Ognuno ha un’esigenza.
Ognuno a modo suo riesce a trovare una strada per comunicarlo al prossimo.
Non che ce ne sia particolare bisogno, ma la società di oggi è educata in modo tale che la condivisione è uno degli elementi essenziali della quotidianità.
L’unione di creatività e condivisione è il binomio che differenzia l’esigenza profonda dell’essere umano rispetto ad un altro che manca del primo fattore e se il risultato riesce a comunicare un messaggio e a trasmettere un’emozione, il fautore viene identificato come artista.

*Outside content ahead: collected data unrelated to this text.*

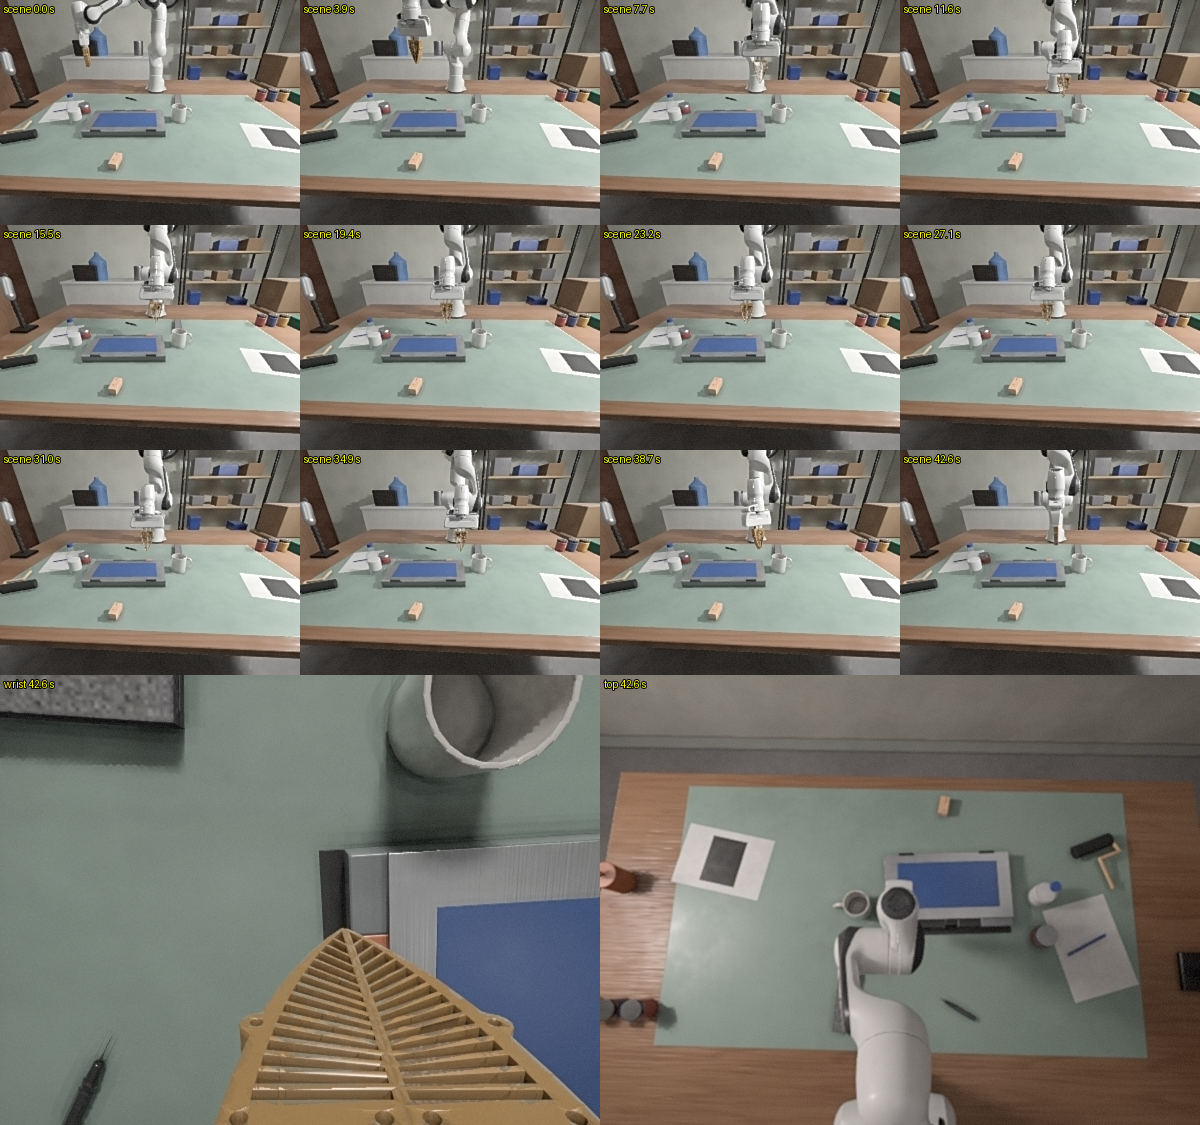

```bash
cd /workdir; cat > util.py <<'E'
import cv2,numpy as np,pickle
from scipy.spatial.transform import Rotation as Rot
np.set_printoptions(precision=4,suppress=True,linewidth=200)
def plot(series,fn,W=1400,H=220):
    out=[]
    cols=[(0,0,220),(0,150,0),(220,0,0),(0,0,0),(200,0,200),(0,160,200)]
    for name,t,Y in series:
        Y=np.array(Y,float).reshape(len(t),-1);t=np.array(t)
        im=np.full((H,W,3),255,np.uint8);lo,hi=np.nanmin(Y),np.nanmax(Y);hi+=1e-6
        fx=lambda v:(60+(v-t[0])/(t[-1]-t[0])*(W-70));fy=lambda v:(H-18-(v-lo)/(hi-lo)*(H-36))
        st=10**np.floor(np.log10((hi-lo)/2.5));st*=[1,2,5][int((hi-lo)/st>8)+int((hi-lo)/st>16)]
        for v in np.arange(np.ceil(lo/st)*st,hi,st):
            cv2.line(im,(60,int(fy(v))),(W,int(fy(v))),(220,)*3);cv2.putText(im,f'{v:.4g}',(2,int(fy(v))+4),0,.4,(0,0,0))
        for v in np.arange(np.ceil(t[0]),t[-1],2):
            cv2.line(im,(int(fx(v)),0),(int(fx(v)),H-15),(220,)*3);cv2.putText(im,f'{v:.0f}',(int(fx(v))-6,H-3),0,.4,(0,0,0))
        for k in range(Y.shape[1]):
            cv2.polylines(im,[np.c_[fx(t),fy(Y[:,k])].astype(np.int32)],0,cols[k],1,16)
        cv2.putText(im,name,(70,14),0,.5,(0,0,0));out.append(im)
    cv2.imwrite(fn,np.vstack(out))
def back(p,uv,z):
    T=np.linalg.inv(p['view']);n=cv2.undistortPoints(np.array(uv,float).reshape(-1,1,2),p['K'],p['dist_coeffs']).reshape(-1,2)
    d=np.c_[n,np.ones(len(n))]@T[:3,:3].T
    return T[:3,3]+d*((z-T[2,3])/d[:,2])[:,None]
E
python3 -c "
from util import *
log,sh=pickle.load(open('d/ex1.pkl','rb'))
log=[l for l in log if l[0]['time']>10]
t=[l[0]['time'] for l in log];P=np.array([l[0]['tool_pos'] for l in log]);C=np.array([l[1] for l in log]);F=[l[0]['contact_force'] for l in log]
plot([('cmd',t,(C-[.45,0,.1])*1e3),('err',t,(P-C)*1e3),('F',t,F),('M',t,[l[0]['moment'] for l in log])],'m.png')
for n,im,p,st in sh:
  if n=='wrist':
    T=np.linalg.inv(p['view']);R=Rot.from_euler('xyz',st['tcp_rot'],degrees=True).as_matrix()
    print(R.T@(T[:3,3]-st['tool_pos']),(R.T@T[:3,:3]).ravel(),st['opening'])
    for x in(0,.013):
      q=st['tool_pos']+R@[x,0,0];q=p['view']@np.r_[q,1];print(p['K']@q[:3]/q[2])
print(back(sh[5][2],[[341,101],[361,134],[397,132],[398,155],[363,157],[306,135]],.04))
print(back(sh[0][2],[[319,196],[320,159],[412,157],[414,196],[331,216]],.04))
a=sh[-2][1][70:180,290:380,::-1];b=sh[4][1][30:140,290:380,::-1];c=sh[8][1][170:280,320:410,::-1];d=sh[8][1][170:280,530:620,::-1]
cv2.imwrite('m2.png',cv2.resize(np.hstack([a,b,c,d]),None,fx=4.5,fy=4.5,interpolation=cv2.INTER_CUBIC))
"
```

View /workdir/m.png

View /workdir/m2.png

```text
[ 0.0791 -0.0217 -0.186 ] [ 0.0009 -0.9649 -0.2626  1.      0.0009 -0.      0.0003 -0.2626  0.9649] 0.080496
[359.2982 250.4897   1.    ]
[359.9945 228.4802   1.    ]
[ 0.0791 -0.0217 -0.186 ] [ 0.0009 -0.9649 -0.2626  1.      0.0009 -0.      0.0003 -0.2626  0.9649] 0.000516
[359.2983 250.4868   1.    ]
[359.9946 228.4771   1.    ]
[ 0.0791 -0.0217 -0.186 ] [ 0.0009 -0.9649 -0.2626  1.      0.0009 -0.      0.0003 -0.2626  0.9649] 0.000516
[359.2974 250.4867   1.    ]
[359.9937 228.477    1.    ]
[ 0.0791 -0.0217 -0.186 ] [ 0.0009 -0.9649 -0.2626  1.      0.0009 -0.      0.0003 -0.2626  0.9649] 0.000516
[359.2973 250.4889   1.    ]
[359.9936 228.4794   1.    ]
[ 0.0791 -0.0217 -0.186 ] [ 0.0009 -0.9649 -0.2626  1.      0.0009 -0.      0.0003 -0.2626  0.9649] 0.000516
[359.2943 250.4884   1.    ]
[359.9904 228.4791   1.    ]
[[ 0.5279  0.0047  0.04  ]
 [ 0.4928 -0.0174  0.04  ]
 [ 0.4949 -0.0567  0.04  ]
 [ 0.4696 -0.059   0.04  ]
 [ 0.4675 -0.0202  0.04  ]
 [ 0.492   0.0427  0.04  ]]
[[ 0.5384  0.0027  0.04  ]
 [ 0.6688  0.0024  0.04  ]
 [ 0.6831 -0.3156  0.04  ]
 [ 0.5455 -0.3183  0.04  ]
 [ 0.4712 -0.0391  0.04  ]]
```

Le forme di espressione sono varie e in continua evoluzione. Spesso un’elaborato è frutto di contaminazioni precedenti, altre ispirazioni artistiche, personaggi o semplicemente ciò che ti circonda.
Oggi per trovare un elaborato che rispecchi quelle caratteristiche che lo pongono sul piano artistico, non è necessario sondare determinati ambienti specifici: basta una strada.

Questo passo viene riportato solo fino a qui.